I'm managing one for about 250 users. It's been pretty reliable, but do prepare for some amount of trouble once in a while, including work on the database if things go really south. Nothing too difficult though if you understand SQL and web backends well enough.

It's best to keep the installation clean and not install too many apps for the sake of performance.

So overall I'd say it's worth it, yes.

[–] [email protected] 39 points 1 year ago

For an enterprise I would suggest working with a nextcloud partner. Unless they have a sizeable internal IT team of course.

[–] [email protected] 35 points 1 year ago

Do not expect you can offer this service for a competive price against cloud prices. Caring for a company IT system is a big challenge and requires more work the more users there are.

For a company this size: make a clear contract. Consider how much time you need for setup/installation, monthly hours for maintenance, monitoring and at least daily(!) backups. Let them choose if they want it with a failover and charge for the required hours and material. Also put in the contract when they can expect support from you, including a clause for a holiday substitute admin (if needed). Then put a pricetag on support hours for holding people's hands when they "can't find that file they uploaded a week ago and it is surely a server issue" and put a pricetag on engineering hours for any modifications they might want, like installing any plugins they deem useful for themselves. Hardware prices, traffic, rack space and power should be included as well. Have a good plan for updates, choose your distro wisely, do not rely on autoupdates.

Play all this through in your head, add up the hours, choose a fair rate and then you have your pricetag.

Cloud will always be cheaper, because they have their infrastructure already deployed. Building from the ground up is more expensive, but I think it is worth it. Will they?

[–] [email protected] 35 points 1 year ago (1 children)

Yes, with some big "if"s. NextCloud can work very well for a large organization if that large organization has a "real" IT department. I use "real" to describe how IT departments used to work 20+ years ago, where someone from IT was expected to be on call 24/7, they built and configured their own software, did daily checks and maintenance, etc. Those sorts of IT departments are rare these days. But if they have the right personnel, it can definitely be done. NextCloud can be set up with hot failovers and fancy stuff like that if you know what you're doing.

[–] [email protected] 16 points 1 year ago

I think the reason they are rare is because companies are not willing to pay for that sort of IT department.

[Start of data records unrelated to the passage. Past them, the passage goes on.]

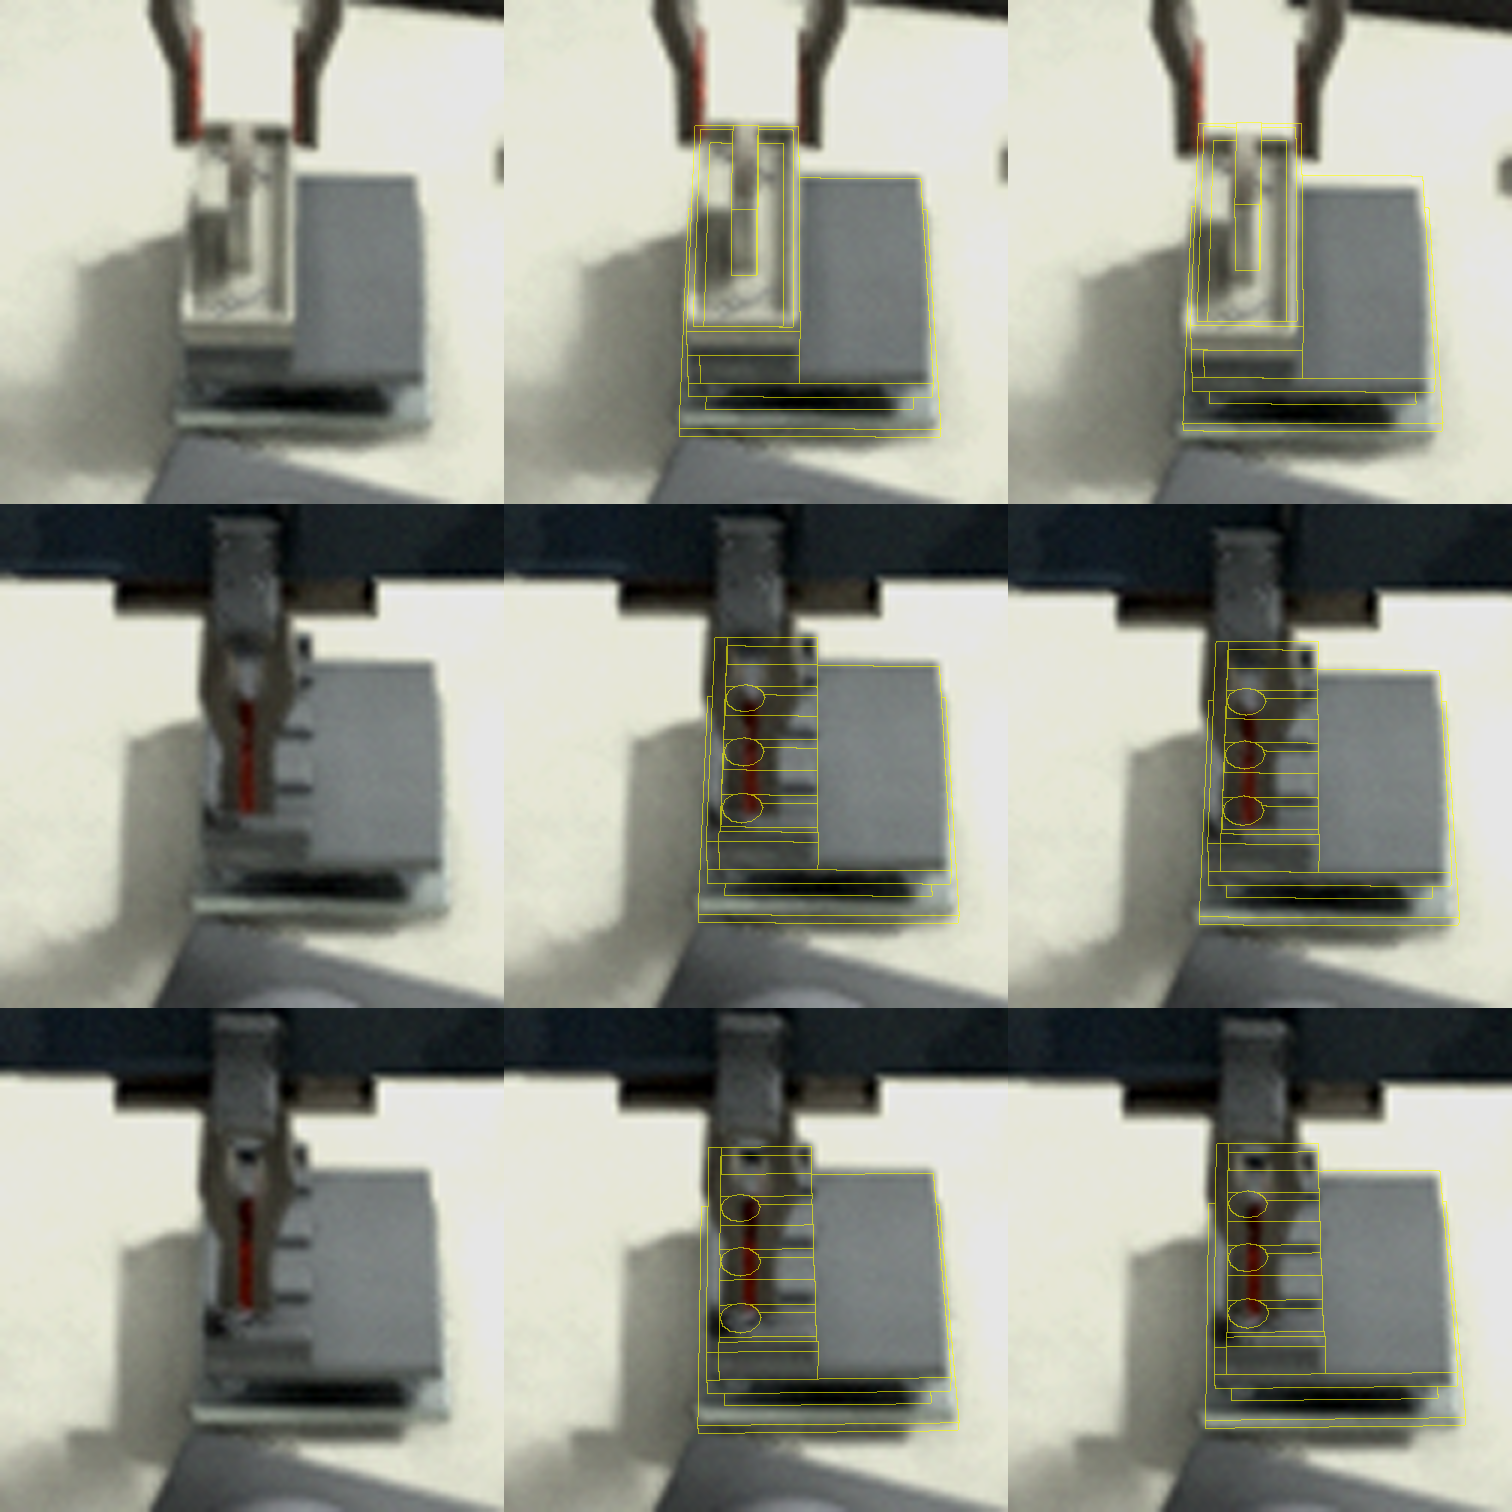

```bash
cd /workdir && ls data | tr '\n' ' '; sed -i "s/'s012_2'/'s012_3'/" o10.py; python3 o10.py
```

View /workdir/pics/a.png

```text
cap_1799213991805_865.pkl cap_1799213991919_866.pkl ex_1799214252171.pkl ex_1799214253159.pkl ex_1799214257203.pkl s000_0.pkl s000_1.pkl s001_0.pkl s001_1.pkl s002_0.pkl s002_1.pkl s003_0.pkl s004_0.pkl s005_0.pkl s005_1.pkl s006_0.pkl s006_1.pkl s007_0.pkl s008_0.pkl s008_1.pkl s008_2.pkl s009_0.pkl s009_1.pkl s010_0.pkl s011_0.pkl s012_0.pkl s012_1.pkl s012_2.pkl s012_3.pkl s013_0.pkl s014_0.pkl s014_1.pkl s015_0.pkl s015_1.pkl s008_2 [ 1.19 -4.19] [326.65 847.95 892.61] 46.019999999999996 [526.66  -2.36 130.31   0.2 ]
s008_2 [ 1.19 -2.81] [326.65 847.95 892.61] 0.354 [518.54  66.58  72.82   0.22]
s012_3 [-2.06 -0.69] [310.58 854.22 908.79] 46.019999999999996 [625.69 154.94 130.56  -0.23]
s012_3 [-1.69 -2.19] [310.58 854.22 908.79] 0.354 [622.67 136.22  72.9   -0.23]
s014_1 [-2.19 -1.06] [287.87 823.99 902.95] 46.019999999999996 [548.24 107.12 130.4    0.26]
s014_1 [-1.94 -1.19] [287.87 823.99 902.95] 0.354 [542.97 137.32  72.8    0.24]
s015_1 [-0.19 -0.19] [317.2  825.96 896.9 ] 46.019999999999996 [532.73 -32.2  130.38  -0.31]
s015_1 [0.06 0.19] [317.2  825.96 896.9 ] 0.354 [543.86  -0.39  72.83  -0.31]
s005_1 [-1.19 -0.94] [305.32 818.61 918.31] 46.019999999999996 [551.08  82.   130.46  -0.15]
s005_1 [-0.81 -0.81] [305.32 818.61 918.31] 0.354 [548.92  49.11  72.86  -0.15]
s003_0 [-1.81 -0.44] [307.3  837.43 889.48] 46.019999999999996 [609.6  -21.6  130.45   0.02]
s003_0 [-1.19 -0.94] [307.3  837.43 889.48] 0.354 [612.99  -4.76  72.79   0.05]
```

[–] Richard 18 points 1 year ago

I think the key question is to ask what about Googles solution is driving them to look elsewhere. Once that’s known it’s possible to work out if NextCloud deployed in house or via a partner is the right way forward, or if another cloud offering might be more suitable.

[–] nix98 18 points 1 year ago

My biggest issue with Nextcloud is there is no LTS version. Employees do NOT like things constantly changing, and Nextcloud has some pretty major changes every 4-6 months. As an admin you really have to keep up to date, or you run into trouble, not just with security, but with trying to upgrade later, as you can't upgrade across major versions.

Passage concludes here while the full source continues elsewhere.